A legislative policy committee reviewed midyear adjustments across health and human services agencies, endorsing administrative reallocations to cover higher mental-health utilization, contractor costs and IT migrations while noting no new policy was proposed; the committee will send a recommendation letter to Appropriations.

A legislative policy committee on Jan. 17 reviewed midyear budget adjustments across several health and human services agencies and agreed to recommend spending-authority changes to the Appropriations Committee.

Committee members heard that the Department of Mental Health has multiple increases tied to utilization: higher transportation costs for youth and adults at facilities cited as Vermont Psychiatric and Penn Riverside, more forensic evaluations and a growing PNMI caseload. Speaker 2 summarized the pattern as utilization-driven, saying the department “had an increase in transportation costs for youth and adults” and that forensic evaluations rose because “their utilization was up.” The committee characterized these items as implementation and accounting adjustments rather than new policy proposals.

Speakers described a neutral federal revenue reconciliation that replaces anticipated federal Medicaid dollars with general funds after projected federal payments did not materialize. Speaker 2 explained this as “supplanting federal funds with general fund,” and Speaker 1 noted the appropriation amount did not change, only the mix of fund sources.
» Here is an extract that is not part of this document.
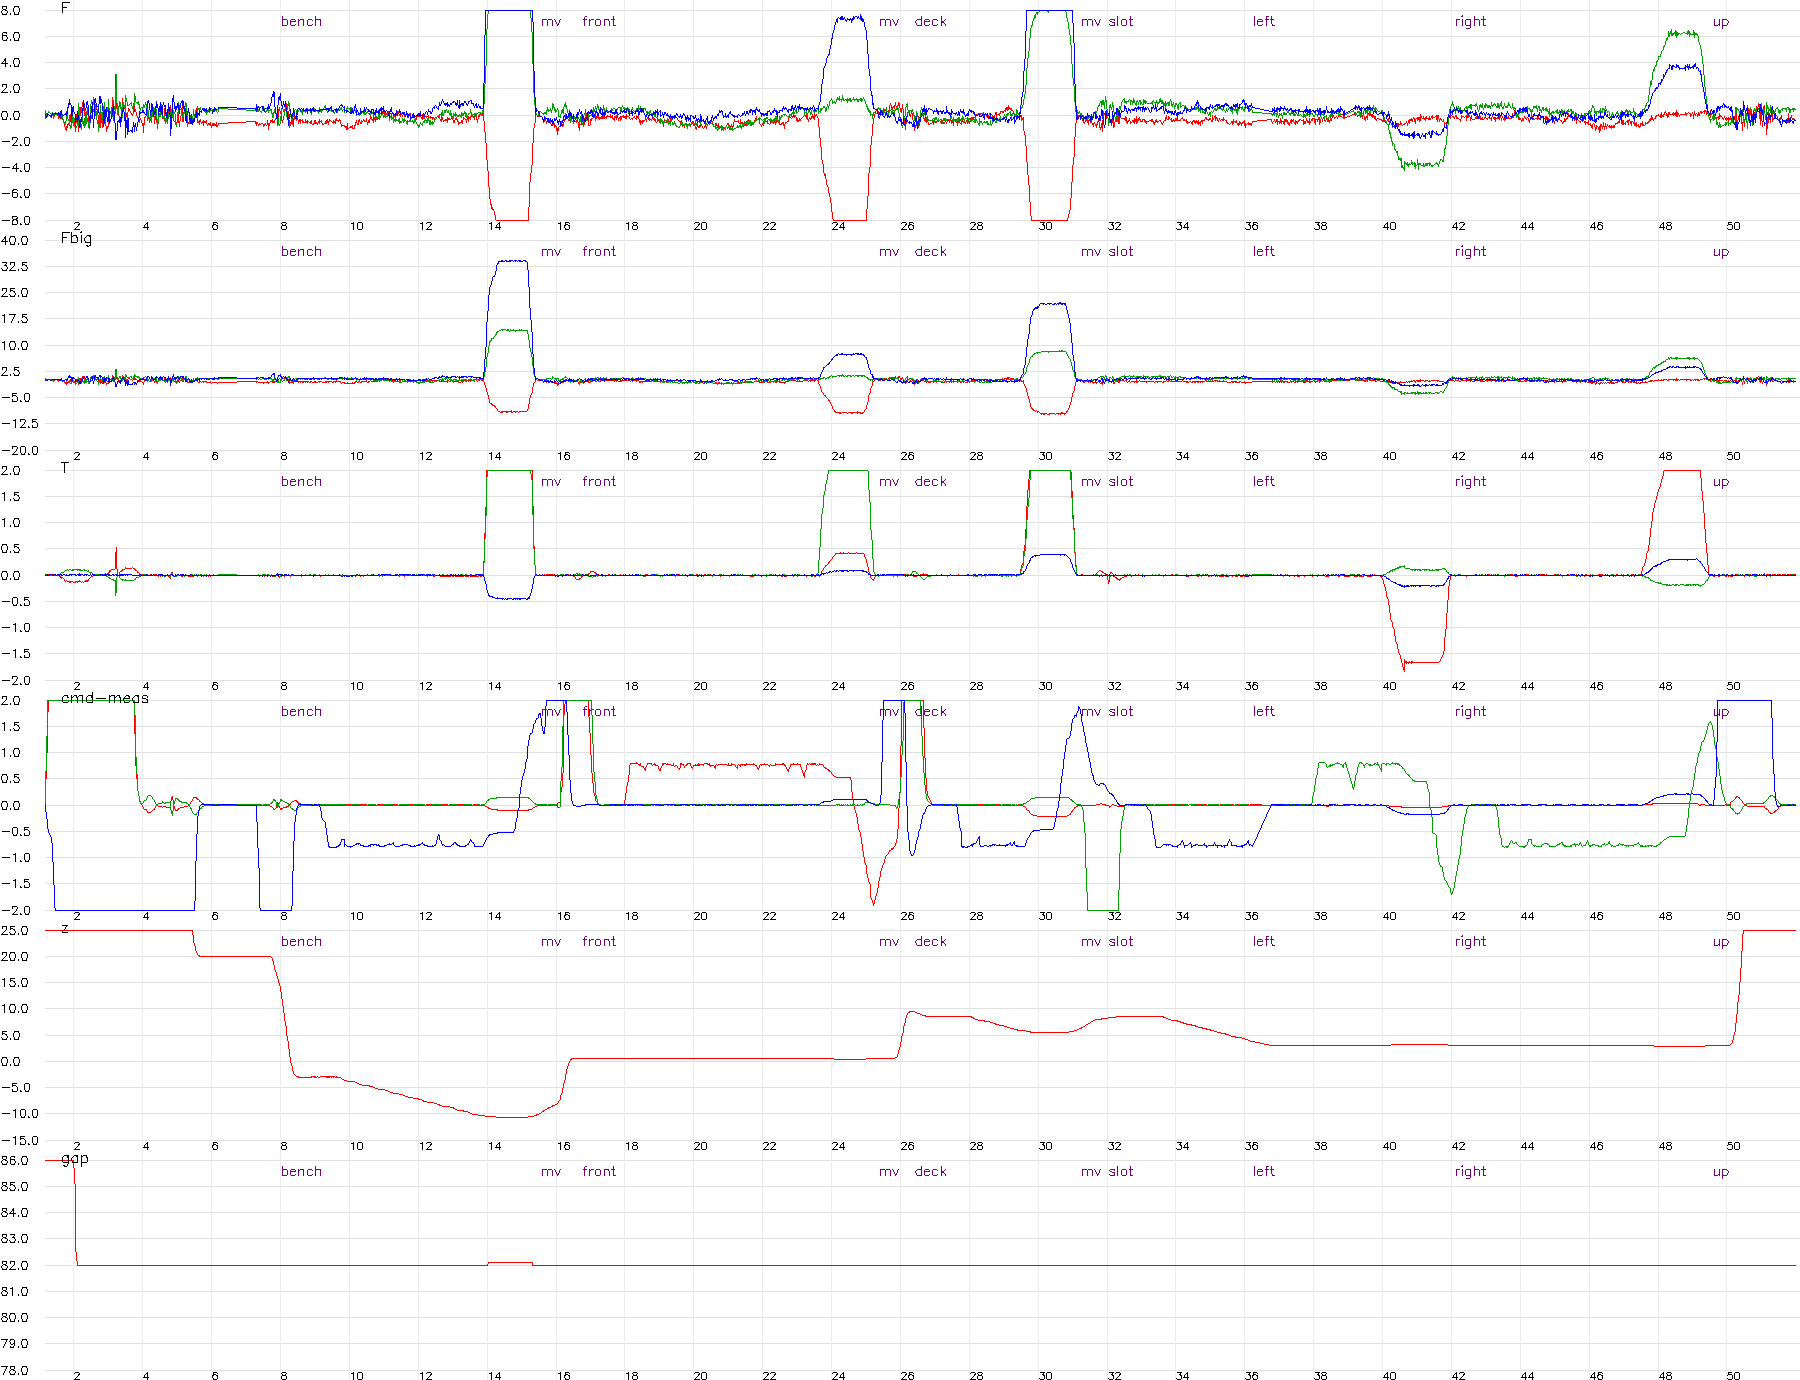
Agency of Human Services and DIVA-related items focused on contract changes and IT work. Committee members discussed extensions for the agency’s CMO contract and recurring reliance on outside contractors for eligibility-system and IT updates. Speaker 2 described these as routine midyear contracting adjustments and said they are “not out of the ordinary.” The committee also heard about a roughly $2.8 million cloud migration line and a reconciliation of about $7.9–$8.0 million tied to higher-than-expected bed days at a residential provider; a staff member referenced recent internal work that may reduce that projected reconciliation.

The committee discussed the consensus forecast process, with joint fiscal and administration staff noting upward pressure on caseloads and prescription drug costs. Speaker 2 said the office will testify to the emergency board about the outlook for the next fiscal year and emphasized this is a consensus accounting exercise rather than a policy change.

The panel agreed to forward the recommended spending-authority changes to the Appropriations Committee and to include the committee’s concerns about using budget adjustments to enact new policy (see separate article). Members planned to straw-poll a draft letter to Appropriations at the committee’s next meeting.

The committee did not record any formal votes on the adjustments during the session; recommendations will be formalized in the letter to Appropriations.